Harley Granville Barker, Shakespeare and the theatre

Harley Granville Barker in uniform

Harley Granville Barker in uniform

25 November is the birthday of the great man of the theatre, Harley Granville Barker. Barker was born in 1877 and in 2009 Richard Eyre proclaimed him his hero and “the father of modern British theatre”.

Barker’s talents were many. He received little education but went to stage school at 14. He began to work as an actor, experience that undoubtedly stood him in good stead later and wrote his first play at 17. In the early 1900s he worked with William Poel, founder of the Elizabethan Stage Society, playing leading roles. He directed his first Shakespeare play, The Two Gentlemen of Verona, in 1904, at the Court Theatre (which became the Royal Court Theatre) in Chelsea. He ran this theatre for three years during which time he was responsible for productions of 37 new plays by 17 authors including George Bernard Shaw. There is a biography of him here.

His directing style owed much to Poel, emphasising the open platform stage, swift and musical speaking and scenery that was symbolic rather than representational. As Barker bluntly put it, “Mr Poel…cleared for us… the scenic rubbish by which it had been so long encumbered and disguised”.

Oberon and Titania from A Midsummer Night's Dream, Savoy Theatre 1914

Oberon and Titania from A Midsummer Night’s Dream, Savoy Theatre 1914

What has made Harley Granville-Barker renowned in the history of Shakespeare on stage, though, was his productions of three plays at the Savoy Theatre between 1912 and 1914. He worked with designer Norman Wilkinson to create an apron stage draped with curtains in bright, bold patterns, rather than painted scenery designed to create illusions. The three plays were The Winter’s Tale, Twelfth Night and A Midsummer Night’s Dream. Most famous were the gilded fairies in the last of these: the costumes were elaborate, but gone were the pretty winged creatures theatregoers were used to seeing. The productions created a sensation and must have signalled to the traditionalists that the wind of change was blowing.

In 1915 he divorced his first wife, actress Lillah McCarthy and married American novelist Helen Huntingdon.  Together they moved to Paris after the end of the War,  and he retired from public life aged only 40. He spent much of his life from 1927 until his death in 1946 writing his series of book Prefaces to Shakespeare. He devoted a whole book to Hamlet, published in 1930. I have the copy I bought as an A level student and still remember reading the book avidly. We hear much about the need to see Shakespeare on stage, but Barker’s book brought the play and its imaginative possibilities alive for me much more effectively than the production which I saw around the same time (Alan Howard at the RST, I’m sorry to say).

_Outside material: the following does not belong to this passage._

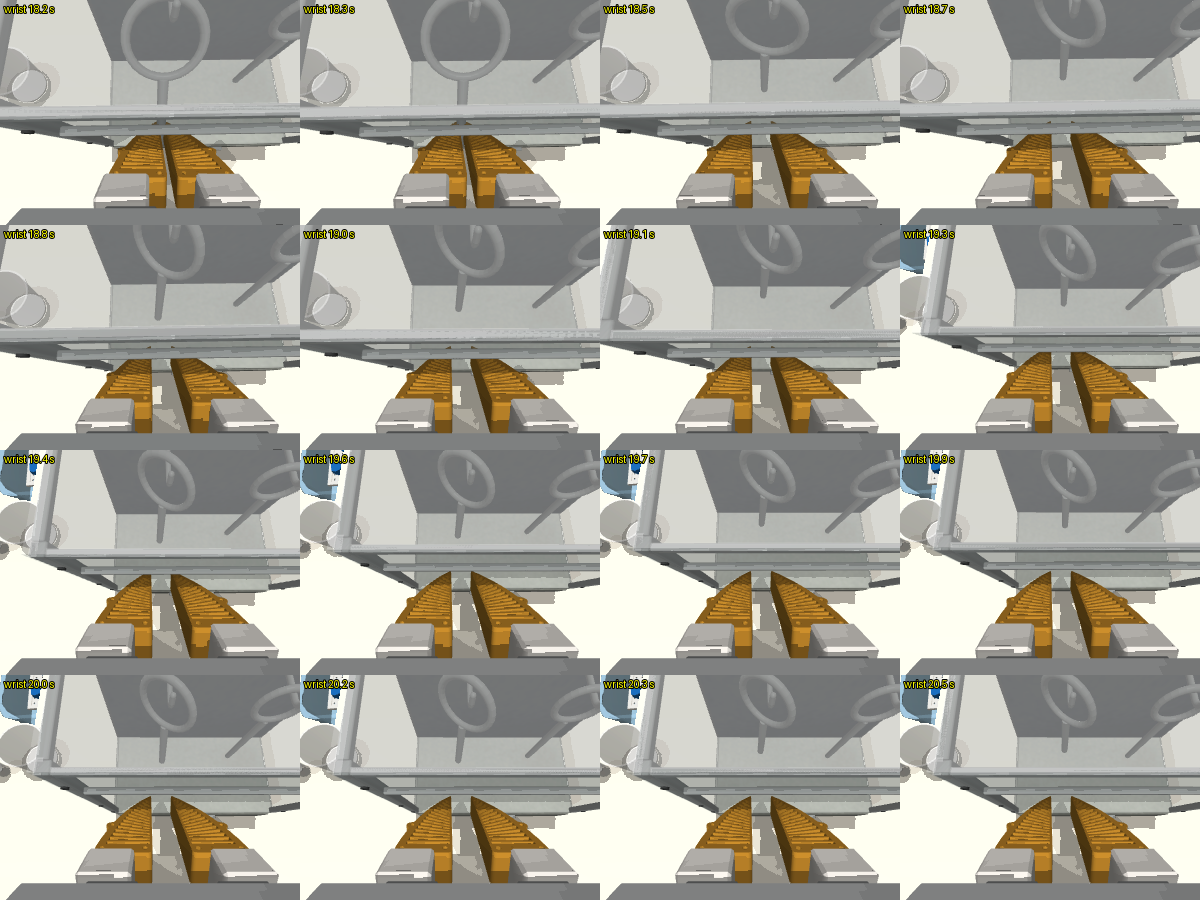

His approach, outlined in his general introduction to the Prefaces, was to analyse the plays as works for the stage: “A text acquires virtue now by its claim to be a prompt book”. Critics writing about Shakespeare “need refreshment from the living art”. The Prefaces themselves “are an attempt to profit by this new scholarship and to contribute to it some research into Shakespeare’s stagecraft, by examining the plays, one after another, in the light of the interpretation he designed for them, so far as this can be deduced; to discover, if possible, the production he would have desired for them”. In doing so he drew greatly on his own experience as actor, director and playwright.

Charles Edwards as Trebell, Waste, National Theatre 2015

Charles Edwards as Trebell, Waste, National Theatre 2015

Barker was also instrumental in the early discussions about the creation of a National Theatre in London, a project that took decades to come to fruition, opening only in 1976 many years after his death. Coincidentally a production of one of Barker’s plays, Waste, is currently being performed at the National Theatre, running until 19 March. It’s a story of political sleaze and the downfall of an opponent of the Establishment. Barker wrote it in 1906, but it was famously banned by the censors and did not receive its first performance until 1926. The story, sadly, is pretty well always topical. It is set during a hung parliament, when an idealistic Independent MP is co-opted by the Tories to push through a controversial Bill relating to the Church of England. The MP, Henry Trebell, has an affair with a married woman that ends with her death after a backstreet abortion. Abandoned by the Tories, his career is ruined by the scandal.

The current production is directed by Roger Michell, and stars Charles Edwards as Trebell and Olivia Williams as the woman. Back in 1985 the RSC put on a production at the Pit starring Daniel Massey and Judi Dench, plus stalwarts Oliver Ford-Davies and Tony Church, directed by John Barton. It was so successful it transferred to the Lyric Theatre in April of that year. There have been a number of well-received revivals of the play including one in 1997 at the Old Vic by the Peter Hall Company led by Michael Pennington and one at the Almeida directed by Samuel West. The production is a fitting celebration of Harley Granville Barker, the giant of twentieth-century theatre.